O(n ^ m) where n is the number of possibilities for each square (i.e., 9 in classic Sudoku) and m is the number of spaces that are blank.

This can be seen by working backwards from only a single blank. If there is only one blank, then you have n possibilities that you must work through in the worst case. If there are two blanks, then you must work through n possibilities for the first blank and n possibilities for the second blank for each of the possibilities for the first blank. If there are three blanks, then you must work through n possibilities for the first blank. Each of those possibilities will yield a puzzle with two blanks that has n^2 possibilities.

This algorithm performs a depth-first search through the possible solutions. Each level of the graph represents the choices for a single square. The depth of the graph is the number of squares that need to be filled.
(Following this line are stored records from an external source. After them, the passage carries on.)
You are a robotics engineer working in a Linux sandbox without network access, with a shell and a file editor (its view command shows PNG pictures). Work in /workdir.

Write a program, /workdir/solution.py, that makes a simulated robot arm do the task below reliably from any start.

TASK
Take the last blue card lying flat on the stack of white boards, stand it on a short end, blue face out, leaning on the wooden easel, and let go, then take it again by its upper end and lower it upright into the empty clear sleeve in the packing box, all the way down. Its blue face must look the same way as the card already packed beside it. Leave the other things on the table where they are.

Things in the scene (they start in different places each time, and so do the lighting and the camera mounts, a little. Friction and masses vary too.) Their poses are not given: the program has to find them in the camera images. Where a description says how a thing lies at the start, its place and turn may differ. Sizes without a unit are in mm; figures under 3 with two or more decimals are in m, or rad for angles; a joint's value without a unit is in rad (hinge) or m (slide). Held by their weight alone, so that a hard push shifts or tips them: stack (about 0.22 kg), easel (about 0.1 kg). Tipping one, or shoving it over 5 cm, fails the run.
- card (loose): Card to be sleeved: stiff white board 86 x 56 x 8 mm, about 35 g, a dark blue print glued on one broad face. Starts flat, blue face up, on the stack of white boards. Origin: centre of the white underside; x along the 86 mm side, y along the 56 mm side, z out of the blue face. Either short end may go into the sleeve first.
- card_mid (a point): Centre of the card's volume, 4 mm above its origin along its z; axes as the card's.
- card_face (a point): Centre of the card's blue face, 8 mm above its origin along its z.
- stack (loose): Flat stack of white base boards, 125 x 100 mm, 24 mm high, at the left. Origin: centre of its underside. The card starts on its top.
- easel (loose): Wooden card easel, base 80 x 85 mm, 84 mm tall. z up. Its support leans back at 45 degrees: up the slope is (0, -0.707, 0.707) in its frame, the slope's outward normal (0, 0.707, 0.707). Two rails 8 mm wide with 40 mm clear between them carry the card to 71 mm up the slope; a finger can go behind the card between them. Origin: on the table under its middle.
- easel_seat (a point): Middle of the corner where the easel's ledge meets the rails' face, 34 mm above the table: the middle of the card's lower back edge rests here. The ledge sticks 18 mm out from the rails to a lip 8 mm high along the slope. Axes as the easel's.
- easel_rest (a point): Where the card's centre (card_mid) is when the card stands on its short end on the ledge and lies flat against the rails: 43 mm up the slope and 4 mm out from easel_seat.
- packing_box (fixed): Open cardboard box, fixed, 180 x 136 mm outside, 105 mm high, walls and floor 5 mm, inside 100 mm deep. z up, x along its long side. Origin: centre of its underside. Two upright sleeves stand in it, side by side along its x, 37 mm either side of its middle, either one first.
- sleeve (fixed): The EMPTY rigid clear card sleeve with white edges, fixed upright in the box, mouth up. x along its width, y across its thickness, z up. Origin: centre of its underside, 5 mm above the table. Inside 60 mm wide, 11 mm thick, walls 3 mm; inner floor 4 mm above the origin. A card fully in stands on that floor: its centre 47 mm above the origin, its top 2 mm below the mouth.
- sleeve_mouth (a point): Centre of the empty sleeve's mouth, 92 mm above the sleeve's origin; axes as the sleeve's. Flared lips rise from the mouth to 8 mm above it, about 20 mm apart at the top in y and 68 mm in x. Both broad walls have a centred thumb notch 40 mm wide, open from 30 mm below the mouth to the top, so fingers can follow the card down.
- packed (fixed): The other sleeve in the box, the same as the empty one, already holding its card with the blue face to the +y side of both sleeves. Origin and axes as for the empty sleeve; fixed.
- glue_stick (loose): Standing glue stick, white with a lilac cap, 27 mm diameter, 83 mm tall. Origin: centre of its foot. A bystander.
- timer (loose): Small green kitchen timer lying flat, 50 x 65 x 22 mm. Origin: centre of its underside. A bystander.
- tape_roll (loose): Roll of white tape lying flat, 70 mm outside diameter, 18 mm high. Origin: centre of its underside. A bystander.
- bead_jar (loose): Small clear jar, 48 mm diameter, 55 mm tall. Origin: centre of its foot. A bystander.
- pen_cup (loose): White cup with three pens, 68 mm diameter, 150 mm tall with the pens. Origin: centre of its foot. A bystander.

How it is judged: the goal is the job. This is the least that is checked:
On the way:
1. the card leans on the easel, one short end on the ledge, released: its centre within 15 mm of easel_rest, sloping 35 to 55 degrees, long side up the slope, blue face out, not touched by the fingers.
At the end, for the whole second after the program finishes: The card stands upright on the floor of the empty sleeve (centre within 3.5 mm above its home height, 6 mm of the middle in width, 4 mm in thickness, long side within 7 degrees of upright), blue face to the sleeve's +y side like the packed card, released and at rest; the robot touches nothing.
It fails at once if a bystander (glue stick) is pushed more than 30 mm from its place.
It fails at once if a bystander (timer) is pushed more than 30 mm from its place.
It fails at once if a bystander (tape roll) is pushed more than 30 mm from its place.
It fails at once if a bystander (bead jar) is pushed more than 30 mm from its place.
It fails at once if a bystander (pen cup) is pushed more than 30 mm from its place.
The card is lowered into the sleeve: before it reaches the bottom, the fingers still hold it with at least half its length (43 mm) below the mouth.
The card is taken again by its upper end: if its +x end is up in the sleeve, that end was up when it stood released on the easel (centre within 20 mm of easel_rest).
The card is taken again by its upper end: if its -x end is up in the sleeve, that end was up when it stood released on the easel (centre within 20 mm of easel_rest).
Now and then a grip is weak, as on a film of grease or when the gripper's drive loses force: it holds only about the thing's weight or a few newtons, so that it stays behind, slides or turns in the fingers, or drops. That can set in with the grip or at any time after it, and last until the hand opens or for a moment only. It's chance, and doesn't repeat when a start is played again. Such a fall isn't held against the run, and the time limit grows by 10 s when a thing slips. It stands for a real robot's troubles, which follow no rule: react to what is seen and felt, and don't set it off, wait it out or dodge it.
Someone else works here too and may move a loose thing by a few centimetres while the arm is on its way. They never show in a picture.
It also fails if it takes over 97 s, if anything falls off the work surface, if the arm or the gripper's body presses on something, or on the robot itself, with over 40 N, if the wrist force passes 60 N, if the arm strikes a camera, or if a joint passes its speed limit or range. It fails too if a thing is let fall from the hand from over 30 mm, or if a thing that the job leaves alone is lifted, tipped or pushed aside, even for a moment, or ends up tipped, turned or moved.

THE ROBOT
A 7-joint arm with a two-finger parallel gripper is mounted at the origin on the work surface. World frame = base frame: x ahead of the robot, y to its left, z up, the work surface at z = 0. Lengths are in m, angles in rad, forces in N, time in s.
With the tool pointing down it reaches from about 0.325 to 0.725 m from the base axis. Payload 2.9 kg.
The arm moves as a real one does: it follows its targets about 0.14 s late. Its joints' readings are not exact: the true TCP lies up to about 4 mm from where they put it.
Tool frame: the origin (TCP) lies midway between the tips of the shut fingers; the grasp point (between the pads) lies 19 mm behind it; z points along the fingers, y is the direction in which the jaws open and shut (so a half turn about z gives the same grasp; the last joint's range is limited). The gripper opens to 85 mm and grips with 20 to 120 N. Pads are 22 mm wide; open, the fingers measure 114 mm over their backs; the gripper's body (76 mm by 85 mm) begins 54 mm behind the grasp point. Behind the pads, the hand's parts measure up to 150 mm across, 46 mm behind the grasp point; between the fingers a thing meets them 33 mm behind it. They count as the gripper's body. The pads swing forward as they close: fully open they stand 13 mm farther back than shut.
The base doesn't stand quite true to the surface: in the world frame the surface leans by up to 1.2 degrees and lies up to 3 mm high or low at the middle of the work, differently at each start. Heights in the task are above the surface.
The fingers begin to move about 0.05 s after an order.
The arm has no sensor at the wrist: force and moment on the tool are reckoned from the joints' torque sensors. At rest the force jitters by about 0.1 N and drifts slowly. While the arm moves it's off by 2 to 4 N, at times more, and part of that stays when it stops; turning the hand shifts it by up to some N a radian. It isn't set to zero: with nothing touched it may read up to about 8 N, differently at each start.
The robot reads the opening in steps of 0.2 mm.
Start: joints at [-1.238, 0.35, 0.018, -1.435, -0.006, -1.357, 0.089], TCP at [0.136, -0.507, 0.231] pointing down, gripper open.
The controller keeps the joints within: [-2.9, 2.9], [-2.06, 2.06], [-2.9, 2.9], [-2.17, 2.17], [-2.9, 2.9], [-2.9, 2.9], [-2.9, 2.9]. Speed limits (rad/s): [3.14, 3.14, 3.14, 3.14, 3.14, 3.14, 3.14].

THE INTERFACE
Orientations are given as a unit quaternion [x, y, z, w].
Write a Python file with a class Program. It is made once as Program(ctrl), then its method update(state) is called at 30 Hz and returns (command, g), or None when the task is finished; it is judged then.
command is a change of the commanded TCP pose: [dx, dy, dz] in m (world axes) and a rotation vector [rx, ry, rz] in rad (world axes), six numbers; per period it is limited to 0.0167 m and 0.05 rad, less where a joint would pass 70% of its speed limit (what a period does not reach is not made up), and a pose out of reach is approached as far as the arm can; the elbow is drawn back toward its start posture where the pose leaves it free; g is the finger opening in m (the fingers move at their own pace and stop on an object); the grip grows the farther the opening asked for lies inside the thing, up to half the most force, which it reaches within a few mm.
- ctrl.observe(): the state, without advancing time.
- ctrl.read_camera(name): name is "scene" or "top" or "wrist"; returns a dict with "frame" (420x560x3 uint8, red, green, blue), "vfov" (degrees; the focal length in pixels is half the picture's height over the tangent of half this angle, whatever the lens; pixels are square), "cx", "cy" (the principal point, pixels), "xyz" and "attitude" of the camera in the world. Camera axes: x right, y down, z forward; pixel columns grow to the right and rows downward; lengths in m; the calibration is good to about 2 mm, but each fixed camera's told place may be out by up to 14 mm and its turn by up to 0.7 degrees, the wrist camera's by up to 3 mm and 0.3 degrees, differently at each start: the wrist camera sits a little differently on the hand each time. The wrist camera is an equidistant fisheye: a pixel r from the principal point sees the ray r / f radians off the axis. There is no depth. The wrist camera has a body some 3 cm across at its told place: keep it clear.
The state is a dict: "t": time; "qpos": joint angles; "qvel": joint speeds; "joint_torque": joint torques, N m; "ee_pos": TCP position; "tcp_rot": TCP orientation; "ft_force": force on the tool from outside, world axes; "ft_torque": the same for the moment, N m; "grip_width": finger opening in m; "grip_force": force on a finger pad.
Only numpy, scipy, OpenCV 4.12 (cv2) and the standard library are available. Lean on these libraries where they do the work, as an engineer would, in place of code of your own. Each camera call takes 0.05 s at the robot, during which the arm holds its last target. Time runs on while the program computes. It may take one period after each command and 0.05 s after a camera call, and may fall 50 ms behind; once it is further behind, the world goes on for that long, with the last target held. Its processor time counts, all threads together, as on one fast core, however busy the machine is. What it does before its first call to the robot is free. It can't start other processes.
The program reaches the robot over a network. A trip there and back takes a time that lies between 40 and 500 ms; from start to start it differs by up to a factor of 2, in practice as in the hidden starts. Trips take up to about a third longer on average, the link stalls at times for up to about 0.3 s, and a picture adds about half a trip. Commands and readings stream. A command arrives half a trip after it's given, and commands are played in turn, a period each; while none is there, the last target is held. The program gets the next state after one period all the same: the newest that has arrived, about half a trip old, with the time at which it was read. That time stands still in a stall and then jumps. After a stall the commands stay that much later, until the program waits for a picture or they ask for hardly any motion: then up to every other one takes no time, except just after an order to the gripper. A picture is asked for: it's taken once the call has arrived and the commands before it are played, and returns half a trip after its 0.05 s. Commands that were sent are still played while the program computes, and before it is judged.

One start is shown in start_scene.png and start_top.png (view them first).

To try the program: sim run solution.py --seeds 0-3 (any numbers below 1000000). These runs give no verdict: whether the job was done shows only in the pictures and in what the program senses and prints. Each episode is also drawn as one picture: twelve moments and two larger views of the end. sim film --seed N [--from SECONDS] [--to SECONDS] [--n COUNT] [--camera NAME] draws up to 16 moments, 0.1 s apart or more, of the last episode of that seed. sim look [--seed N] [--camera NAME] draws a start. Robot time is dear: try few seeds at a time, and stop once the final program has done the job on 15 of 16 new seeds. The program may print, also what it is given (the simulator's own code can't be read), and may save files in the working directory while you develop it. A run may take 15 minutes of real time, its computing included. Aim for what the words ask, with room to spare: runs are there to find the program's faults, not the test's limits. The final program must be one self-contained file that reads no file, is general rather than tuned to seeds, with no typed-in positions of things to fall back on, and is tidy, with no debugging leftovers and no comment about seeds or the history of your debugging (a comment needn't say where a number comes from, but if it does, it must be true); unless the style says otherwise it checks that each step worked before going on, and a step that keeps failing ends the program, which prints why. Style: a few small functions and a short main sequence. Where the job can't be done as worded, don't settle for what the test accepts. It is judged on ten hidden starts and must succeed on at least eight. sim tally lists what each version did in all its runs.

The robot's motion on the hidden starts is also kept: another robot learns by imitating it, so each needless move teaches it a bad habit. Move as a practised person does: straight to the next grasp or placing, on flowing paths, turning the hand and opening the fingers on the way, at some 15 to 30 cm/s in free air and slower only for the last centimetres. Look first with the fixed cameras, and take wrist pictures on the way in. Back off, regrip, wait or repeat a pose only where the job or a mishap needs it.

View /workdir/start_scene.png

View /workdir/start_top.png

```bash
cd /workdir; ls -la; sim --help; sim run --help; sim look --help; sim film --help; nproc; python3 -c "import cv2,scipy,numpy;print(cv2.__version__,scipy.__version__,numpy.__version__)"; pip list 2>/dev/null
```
With a branching factor of n and a depth of m, finding a solution in the graph has a worst-case performance of O(n ^ m).

Hereditable answered 10/3, 2013 at 21:2 Comment(3)
Wouldn't you only need to work through n-1 possibilities for the second blank, n-2 possibilities for the third blank, etc, since in Sudoku you can only use a number once?Quadrant
If there's exactly 1 blank, then there's only 1 possibility -- the missing number. Well... I mean I guess you have to check the rows and cols to rule the other (n-1=8) numbers out, which takes O(n) time, but those don't cause recursion.Koonce
This would be a worst case for the most naïve algorithm. If any sort of rule based elimination is used whatsoever, O(n^m) would be replaced by a much smaller number for m than e.g. n^2. In fact a 9x9 Sodoku which already has certain squares filled in could probably be solved using a brute-force rule-pruned algorithm in very fast time. Of course its non-linear and NP-complete and there are methods to solve it from that perspective as well.Ouzo
P
2

In many Sudokus, there will be a few numbers that can be placed directly with a bit of thought. By placing a number in the first empty cell, you give up on a lot of opportunities to reduce the possibilities. If the first ten empty cells have lots of possibilities, you get exponential growth. I'd ask the questions:

Where in the first line can the number 1 go?

Where in the first line can the number 2 go?

...

Where in the last line can the number 9 go?

Same but with nine columns?

Same but with the nine boxes?

Which number can go into the first cell?

Which number can go into the 81st cell?

That's 324 questions. If any question has exactly one answer, you pick that answer. If any question has no answer at all, you backtrack. If every question has two or more answers, you pick a question with the minimal number of answers.

You may get exponential growth, but only for problems that are really hard.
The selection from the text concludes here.